On the same date, Appellant filed a pro se motion for recusal, arguing the
PCRA court “has a fixed and substantial bias” against him. Motion for Recusal,
4/14/25. The PCRA court considered Appellant’s motion for recusal
simultaneously with his amended PCRA petition. See Rule 907 Notice,
5/29/25, at 3 (unnumbered) (informing Appellant that his motion for recusal
“is being subsumed into [his] PCRA petition for consideration”).
The PCRA court issued Pa.R.Crim.P. 907 notice of its intent to dismiss
Appellant’s petition without a hearing. Appellant filed a pro se response, and
3 “[W]hen a PCRA petitioner’s direct appeal rights are reinstated nunc pro tunc
in his first PCRA petition, a subsequent PCRA petition will be considered a first PCRA petition for timeliness purposes.” Commonwealth v. Turner, 73 A.3d 1283, 1286 (Pa. Super. 2013).
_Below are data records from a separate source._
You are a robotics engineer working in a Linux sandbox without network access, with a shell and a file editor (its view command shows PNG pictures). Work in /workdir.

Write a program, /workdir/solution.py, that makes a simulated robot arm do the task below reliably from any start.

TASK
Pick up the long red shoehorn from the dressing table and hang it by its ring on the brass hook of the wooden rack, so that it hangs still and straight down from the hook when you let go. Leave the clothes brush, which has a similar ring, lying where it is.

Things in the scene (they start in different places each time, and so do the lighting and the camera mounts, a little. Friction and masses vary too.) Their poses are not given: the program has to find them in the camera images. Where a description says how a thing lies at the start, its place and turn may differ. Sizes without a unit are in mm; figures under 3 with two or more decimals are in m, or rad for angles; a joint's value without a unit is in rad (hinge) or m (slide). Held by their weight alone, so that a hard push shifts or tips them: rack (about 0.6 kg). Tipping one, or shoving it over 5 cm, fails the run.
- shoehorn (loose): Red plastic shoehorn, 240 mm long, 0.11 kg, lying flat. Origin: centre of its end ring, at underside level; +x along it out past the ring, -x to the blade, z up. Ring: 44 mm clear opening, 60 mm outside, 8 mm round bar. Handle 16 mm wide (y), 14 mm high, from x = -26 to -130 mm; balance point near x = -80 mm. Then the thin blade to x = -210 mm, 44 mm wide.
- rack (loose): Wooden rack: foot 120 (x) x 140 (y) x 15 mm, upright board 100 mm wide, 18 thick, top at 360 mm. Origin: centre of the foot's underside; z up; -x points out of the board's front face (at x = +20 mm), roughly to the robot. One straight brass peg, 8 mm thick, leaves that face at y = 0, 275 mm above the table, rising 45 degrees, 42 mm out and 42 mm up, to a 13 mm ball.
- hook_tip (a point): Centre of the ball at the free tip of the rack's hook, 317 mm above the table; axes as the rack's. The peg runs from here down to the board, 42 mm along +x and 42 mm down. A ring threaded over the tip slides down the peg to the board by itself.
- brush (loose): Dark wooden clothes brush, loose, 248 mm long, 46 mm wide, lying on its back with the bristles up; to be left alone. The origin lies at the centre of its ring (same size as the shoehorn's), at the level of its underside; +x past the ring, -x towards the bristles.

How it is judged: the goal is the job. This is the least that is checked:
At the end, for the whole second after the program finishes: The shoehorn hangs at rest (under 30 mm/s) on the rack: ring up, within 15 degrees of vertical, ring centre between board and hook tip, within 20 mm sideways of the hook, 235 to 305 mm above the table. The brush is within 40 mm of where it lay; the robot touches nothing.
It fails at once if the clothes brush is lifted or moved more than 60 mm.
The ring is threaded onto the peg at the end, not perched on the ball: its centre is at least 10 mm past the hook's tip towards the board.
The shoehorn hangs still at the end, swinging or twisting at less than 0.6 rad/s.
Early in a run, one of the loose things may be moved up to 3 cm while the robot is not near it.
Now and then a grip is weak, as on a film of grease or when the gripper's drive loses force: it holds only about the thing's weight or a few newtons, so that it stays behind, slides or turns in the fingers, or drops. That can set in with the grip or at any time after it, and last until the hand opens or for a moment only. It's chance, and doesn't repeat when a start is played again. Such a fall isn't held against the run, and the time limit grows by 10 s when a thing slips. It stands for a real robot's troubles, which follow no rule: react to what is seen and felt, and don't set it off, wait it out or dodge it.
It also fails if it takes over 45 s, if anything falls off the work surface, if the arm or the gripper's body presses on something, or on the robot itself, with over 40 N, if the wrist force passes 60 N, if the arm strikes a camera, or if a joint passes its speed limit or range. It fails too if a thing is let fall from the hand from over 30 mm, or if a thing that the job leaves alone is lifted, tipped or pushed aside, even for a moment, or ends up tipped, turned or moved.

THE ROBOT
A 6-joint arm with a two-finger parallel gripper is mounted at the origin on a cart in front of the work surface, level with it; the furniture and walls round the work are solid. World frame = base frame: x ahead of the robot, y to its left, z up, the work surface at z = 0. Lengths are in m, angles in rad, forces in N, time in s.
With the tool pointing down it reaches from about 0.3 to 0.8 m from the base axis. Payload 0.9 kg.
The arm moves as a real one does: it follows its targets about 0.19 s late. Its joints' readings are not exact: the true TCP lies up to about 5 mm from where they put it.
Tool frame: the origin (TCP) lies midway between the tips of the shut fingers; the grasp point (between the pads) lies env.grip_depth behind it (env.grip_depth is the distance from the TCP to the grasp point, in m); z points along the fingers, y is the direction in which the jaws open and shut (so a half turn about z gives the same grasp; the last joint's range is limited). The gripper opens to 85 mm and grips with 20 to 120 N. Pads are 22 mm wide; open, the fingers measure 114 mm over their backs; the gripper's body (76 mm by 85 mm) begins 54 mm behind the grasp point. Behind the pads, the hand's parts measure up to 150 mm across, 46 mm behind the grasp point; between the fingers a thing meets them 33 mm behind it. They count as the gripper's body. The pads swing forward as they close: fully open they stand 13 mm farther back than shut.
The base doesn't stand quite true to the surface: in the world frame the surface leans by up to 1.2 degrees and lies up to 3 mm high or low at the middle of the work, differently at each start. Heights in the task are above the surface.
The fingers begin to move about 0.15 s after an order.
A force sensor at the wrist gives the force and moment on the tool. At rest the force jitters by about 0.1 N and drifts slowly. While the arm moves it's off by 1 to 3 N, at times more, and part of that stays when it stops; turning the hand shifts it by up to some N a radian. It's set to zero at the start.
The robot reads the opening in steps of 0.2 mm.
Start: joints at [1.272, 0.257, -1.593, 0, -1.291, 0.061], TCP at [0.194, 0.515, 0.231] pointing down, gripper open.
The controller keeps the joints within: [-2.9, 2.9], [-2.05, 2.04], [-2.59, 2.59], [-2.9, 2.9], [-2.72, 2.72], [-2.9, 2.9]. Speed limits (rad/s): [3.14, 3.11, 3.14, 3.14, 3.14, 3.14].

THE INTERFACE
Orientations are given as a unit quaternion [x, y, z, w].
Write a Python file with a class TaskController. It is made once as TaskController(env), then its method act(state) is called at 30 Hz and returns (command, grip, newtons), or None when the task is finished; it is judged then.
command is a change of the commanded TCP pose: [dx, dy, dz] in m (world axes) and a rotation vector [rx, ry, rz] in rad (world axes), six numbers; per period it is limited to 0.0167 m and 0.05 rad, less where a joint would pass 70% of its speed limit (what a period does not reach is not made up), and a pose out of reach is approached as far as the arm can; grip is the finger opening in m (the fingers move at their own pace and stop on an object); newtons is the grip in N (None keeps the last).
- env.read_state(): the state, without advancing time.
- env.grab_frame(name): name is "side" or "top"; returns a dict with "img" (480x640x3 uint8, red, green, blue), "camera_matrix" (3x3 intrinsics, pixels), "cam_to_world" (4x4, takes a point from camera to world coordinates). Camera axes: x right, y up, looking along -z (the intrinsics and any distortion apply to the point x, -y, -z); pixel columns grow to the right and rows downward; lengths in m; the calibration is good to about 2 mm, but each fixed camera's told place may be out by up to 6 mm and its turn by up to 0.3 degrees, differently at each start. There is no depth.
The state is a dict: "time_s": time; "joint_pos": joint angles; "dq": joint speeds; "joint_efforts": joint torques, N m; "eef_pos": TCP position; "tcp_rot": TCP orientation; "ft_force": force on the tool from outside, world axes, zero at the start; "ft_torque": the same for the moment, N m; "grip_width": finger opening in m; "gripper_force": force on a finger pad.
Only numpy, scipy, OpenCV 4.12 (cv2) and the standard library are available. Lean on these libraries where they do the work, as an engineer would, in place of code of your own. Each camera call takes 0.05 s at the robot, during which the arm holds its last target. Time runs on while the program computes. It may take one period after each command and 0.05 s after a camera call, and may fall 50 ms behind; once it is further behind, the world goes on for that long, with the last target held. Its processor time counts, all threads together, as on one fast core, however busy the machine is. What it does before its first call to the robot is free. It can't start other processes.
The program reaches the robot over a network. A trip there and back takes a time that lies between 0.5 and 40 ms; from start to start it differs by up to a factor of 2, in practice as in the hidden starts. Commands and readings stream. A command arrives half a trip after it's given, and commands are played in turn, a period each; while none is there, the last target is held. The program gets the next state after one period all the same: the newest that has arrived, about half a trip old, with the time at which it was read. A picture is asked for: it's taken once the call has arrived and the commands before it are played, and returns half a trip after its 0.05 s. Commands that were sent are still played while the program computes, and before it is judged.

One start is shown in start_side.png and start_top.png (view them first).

4 Appellant’s pro se PCRA petition does not appear in the certified record, nor
was its filing noted on the docket. However, the PCRA court and the Commonwealth agree as to the date of filing.
5 Commonwealth v. Grazier, 713 A.2d 81 (Pa. 1998).
6 The Honorable Barbara A. McDermott presided over Appellant’s guilty plea
hearing and sentencing, as well as his previous PCRA proceedings.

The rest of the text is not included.